The court ruled in a 6-3 vote that a state law allowing judges to impose stricter sentences based on facts not presented to a jury at trial was unconstitutional.

The Supreme Court ruling sends a message to the lower courts that juries, not judges, must determine facts that justify harsher prison sentences.

``This court has repeatedly held that, under the Sixth Amendment, any fact that exposes a defendant to a greater potential sentence must be found by the jury, not a judge, and established beyond a reasonable doubt, not merely by a preponderance of the evidence,'' Justice Ruth Bader Ginsburg wrote for the court.

Placing a new obstacle on California's road to correctional reform, the ruling came in the case of a former Richmond police officer convicted of sexually abusing his son. The defendant originally received a 12-year sentence, but the judge in the case elevated it to 16 years, based on aggravating facts presented at a sentencing hearing after the trial.

State Attorney General Jerry Brown predicted the decision would lead to thousands of appeals being filed, taking valuable time away from already busy judges and prosecutors.

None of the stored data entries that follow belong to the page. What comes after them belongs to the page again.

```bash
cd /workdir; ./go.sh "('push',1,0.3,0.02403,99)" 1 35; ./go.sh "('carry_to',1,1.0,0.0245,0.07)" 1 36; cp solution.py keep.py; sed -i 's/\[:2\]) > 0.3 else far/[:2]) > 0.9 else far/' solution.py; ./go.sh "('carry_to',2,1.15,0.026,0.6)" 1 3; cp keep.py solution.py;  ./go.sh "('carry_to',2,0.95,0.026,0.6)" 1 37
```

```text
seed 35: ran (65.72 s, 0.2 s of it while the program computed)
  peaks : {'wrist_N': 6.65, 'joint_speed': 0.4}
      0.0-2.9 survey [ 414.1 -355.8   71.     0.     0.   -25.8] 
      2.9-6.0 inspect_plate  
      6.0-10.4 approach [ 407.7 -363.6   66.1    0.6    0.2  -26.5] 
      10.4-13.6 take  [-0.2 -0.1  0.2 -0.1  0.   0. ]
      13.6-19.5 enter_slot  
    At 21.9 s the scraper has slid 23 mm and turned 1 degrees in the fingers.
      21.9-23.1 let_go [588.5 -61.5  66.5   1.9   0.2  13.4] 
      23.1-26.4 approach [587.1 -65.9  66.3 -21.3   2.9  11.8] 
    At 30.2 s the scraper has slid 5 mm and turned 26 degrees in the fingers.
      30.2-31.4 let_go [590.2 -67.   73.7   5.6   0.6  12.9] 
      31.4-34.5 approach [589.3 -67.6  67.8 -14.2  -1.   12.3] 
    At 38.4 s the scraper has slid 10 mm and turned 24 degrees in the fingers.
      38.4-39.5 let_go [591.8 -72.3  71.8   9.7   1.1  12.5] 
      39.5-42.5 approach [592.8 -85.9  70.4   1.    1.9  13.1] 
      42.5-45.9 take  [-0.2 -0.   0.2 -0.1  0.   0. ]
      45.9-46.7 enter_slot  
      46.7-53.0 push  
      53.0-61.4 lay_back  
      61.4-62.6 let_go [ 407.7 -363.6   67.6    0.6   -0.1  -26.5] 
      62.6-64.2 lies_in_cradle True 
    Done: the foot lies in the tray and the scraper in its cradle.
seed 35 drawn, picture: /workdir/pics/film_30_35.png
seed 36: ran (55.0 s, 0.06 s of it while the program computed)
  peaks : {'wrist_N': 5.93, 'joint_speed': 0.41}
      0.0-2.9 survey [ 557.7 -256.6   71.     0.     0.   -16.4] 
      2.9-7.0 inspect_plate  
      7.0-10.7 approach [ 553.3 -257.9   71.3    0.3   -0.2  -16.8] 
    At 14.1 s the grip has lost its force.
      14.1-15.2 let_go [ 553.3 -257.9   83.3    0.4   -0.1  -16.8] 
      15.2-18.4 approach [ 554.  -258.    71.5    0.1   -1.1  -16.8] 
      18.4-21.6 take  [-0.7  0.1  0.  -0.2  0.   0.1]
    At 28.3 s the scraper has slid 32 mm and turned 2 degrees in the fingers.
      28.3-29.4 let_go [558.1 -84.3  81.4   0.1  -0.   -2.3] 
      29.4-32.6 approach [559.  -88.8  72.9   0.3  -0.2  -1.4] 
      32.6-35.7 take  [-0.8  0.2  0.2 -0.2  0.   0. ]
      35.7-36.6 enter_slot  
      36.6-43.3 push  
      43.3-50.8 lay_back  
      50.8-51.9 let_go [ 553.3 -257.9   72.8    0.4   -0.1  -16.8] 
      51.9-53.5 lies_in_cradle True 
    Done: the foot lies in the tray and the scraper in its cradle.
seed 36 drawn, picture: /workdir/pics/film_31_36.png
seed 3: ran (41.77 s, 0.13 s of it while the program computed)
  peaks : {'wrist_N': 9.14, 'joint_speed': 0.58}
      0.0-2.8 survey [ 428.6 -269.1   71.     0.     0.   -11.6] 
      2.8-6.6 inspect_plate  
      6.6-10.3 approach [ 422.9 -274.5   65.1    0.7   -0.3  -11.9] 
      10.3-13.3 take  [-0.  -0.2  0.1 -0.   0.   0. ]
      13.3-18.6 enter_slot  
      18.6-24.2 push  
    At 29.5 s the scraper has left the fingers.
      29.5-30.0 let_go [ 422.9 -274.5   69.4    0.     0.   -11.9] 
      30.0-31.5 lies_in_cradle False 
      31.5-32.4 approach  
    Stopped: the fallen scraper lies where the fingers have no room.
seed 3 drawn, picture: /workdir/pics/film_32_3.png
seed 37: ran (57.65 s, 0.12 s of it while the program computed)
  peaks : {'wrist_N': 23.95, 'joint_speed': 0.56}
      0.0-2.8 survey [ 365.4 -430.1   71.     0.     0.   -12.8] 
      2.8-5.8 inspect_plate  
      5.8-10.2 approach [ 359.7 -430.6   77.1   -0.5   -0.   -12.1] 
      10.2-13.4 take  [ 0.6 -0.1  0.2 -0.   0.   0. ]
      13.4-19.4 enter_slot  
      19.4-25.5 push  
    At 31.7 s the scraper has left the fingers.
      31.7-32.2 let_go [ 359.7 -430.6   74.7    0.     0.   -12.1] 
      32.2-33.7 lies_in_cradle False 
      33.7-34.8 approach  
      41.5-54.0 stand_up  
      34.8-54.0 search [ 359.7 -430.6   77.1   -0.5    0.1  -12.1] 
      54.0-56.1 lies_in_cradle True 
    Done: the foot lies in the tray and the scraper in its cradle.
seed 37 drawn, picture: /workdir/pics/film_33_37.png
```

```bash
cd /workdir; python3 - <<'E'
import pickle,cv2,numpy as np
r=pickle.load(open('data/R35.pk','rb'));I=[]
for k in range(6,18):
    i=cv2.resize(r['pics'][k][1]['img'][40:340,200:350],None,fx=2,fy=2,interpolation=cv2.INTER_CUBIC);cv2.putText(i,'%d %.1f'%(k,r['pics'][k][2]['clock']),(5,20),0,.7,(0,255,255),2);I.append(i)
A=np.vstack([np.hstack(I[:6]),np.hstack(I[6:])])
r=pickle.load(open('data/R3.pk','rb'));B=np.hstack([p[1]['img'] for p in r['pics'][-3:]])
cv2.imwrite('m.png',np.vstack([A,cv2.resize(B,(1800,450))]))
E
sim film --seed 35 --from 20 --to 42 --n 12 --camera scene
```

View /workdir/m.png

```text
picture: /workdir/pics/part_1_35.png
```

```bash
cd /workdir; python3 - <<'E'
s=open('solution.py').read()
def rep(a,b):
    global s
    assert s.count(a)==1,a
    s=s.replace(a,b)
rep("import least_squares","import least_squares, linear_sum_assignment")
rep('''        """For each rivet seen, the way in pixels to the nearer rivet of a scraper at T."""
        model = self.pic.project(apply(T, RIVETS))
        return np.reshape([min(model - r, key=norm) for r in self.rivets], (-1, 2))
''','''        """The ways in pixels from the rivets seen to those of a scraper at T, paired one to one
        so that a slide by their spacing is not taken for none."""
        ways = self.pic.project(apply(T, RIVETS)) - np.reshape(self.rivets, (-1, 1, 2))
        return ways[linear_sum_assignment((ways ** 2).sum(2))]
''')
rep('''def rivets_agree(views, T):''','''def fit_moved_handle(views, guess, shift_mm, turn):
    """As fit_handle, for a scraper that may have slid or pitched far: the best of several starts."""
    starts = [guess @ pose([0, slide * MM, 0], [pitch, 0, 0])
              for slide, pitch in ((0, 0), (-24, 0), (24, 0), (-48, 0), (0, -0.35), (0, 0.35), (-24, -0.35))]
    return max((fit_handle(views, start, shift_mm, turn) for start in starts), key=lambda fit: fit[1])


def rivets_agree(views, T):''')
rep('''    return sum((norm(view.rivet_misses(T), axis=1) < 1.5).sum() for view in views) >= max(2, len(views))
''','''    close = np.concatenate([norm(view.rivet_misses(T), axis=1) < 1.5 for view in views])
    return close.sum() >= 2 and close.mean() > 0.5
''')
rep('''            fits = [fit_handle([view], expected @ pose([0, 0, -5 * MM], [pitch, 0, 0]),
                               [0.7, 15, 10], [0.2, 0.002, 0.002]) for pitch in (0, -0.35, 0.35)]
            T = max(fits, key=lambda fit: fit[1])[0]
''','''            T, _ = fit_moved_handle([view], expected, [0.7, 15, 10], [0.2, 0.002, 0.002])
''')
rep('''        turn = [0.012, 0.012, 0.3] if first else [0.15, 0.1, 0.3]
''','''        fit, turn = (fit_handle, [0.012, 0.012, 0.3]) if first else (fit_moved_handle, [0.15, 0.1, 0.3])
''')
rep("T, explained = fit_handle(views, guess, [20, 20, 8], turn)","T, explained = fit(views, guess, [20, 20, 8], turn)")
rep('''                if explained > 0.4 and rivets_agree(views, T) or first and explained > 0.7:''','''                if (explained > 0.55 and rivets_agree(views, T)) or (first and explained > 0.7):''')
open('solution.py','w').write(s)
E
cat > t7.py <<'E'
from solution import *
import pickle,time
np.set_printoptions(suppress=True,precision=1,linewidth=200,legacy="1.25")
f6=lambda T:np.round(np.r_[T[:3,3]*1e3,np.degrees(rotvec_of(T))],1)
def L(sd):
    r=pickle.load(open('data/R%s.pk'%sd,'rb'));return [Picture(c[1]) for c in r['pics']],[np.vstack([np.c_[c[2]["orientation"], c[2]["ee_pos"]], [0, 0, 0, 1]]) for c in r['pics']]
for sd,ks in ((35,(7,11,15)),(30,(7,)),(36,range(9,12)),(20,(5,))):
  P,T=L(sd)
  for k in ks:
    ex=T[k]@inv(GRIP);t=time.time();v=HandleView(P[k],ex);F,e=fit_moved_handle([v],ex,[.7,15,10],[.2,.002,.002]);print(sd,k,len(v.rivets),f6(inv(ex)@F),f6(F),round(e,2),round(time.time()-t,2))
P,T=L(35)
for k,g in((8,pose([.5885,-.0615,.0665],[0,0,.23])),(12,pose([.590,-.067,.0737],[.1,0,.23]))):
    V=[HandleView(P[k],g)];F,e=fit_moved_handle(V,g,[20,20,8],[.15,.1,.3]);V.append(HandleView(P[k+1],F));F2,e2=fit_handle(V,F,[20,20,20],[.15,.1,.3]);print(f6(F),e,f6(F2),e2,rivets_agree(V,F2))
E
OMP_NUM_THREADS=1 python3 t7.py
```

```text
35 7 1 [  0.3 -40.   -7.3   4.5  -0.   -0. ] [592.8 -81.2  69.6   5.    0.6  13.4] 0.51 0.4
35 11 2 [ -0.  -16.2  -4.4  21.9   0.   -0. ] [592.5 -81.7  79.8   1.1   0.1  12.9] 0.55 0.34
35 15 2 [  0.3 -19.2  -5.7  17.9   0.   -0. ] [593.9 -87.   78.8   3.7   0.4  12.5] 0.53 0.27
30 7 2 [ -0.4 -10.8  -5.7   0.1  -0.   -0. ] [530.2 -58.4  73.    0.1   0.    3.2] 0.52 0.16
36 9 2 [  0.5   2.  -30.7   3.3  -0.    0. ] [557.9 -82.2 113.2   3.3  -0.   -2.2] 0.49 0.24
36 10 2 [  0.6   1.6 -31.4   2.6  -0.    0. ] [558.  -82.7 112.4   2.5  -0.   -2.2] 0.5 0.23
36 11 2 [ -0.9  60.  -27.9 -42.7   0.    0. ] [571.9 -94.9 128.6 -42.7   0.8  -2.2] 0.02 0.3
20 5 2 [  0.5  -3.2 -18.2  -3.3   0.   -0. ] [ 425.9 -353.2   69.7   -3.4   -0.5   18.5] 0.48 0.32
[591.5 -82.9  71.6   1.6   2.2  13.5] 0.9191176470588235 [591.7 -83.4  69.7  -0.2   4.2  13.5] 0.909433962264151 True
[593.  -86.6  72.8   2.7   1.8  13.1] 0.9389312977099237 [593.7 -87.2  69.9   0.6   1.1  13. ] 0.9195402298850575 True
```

``It's going to clog the courts with possibly thousands of new cases,'' Brown said in a telephone interview. ``Prosecutors have to deal with some of the toughest criminals, who got the highest terms. They're going to want to come back with a jury trial, a new trial -- not on the guilt or innocence, but on the aggravating fact.''

The state Legislature, Brown said, needs to reform the state's entire sentencing system, to create more consistency, but also look at ways to reduce recidivism.

Some prisoner advocates praised the ruling, saying it was the legally correct decision and will lead to fairer trials and sentences.

``It's a monumental shift in the legal landscape for prisoners in California because it reaffirms the right of juries, not judges, to decide sentences,'' said Charles Carbone, litigation director for California Prison Focus, a San Francisco-based nonprofit prisoner advocacy group.

``And what it means in practice is that thousands of inmates will have their sentences reviewed in California because the judge in their cases set a maximum term based upon facts that were never considered by a jury of their peers.''

Decision welcomed

Others said it could actually mean good news for prosecutors, who may be granted new leeway to present aggravating facts during the course of a trial, rather than wait until the sentencing phase.

Assemblyman Todd Spitzer, R-Orange, a former prosecutor and current member of the Assembly Public Safety Committee, argued that the ruling means horrifying details of a crime that a judge in the past might have blocked as highly prejudicial, might have to be presented before the jury decides guilt or innocence. That, Spitzer predicted, could lead to more defendants seeking early settlement of cases.

``As a former prosecutor, I have no problem asking the jury to consider factors in aggravation,'' Spitzer said. ``You generally can't get that into evidence. Juries are now going to hear things they never heard before.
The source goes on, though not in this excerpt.